Jack D. Forbes (Powhatan-Renape, Delaware-Lenape), 1934-2011


Jack D. Forbes (Powhatan-Renape, Delaware-Lenape), 1934-2011
El Aguila Vive![1]

A tribute from the Department of Native American Studies,
University of California, Davis

Dear community:

As I meditated on what to write about the passing of my colleague, Jack D. Forbes, some of my first thoughts were of his poetry and of something the late Sarah Hutchison, another of the founders of our program, used to say about him.  She mentioned to me several times, “You know, Inés, Jack really wants to be known as a poet.”  As I remembered her words, I thought about Jack’s joy, his gusto, at participating in poetry readings, at his enthusiasm for hearing other people’s work, at his urging of me to publish the pieces I was reading, “because they need to be out there,” he would say.  He created songs in his poetry, chants, rhythms, movements.  This elder, warrior, scholar-activist, incredible leader, was a poet.  So I would like to begin with an excerpt of a poem in which he talks about the Los Angeles neighborhood where he grew up:

Eagle Rock

            the spirit is still there


            in Mother Earth

            when you can see

            snow-covered Mt. Wilson

            on a clear day

            the spirit

            of the Eagle

            is still there

El Aguila vive![2]

Así es.  This is how it is.  The eagle lives.  El Aguila vive.  He is this eagle, and now we must look up high to the spirit world to know that he is still there.  But he is journeying and for now we must wish him Godspeed, which is what so many of us here and across the country are doing for him at this time. 
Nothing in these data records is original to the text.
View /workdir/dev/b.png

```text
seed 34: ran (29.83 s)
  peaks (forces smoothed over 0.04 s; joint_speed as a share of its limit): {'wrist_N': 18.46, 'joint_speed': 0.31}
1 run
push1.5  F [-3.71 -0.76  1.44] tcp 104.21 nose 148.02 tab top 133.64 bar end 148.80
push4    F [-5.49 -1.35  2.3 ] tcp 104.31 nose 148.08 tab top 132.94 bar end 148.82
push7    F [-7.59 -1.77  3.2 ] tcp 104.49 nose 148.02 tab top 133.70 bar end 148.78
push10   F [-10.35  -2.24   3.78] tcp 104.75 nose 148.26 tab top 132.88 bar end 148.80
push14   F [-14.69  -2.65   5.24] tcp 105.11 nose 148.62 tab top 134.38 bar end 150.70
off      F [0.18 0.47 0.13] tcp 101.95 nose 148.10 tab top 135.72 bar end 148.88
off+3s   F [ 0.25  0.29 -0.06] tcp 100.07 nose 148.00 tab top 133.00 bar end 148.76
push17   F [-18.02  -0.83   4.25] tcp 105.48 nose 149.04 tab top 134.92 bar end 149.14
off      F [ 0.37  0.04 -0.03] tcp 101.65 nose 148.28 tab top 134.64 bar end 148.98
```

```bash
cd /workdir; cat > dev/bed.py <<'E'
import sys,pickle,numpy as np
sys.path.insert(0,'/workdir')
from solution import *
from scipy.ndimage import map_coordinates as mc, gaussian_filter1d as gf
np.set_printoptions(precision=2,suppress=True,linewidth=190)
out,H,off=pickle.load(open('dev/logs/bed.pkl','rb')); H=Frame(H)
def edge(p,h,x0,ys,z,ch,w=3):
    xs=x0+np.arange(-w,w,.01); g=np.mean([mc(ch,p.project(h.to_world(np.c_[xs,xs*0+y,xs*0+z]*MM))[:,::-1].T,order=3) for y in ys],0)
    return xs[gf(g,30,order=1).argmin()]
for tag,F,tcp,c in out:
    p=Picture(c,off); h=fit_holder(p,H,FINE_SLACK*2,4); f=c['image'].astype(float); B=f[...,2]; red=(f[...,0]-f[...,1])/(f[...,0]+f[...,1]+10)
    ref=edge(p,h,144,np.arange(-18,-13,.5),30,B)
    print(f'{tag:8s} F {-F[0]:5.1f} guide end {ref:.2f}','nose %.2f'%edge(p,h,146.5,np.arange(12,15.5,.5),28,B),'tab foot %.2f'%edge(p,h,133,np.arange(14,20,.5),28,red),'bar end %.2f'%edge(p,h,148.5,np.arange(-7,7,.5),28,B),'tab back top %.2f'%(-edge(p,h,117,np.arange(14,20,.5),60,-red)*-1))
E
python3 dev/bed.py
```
Jack was a remarkable human being.  I remember the first time I saw that he received his Ph.D. in 1959, which made my head spin.  In 1959 I was 12 years old and yet he never seemed that much older than me.  But when I learned that he was born in 1934, I understood that he achieved the doctorate at the age of 25, and I realized what a precocious child he must have been. His poetry tells us of a childhood growing up in the mixed-race “depression flats of / South El Monte” in a home his parents built with their own hands, his father “working so hard” to earn a living, “always trying / Something new.”[3]  Jack himself sold “salve from house to house / before [he] was eight” which earned him a telescope “to look at / things far away and near,”[4] a practice he carried into adulthood.  He grew up close to the earth, the smells, the feel, the expanse of sky and earth and all that lived in those worlds.  He writes, “I could lay in the grass / and have / Little baby ducks or geese / crawl under me / They followed me all around / thinking I was their mother.”[5]  He writes straight from the heart to tenderly sustain the memory of this cherished early life, in loving tribute to his parents, and to what they provided.  His refrain is “Earth-child I am / always free and wild.”[6]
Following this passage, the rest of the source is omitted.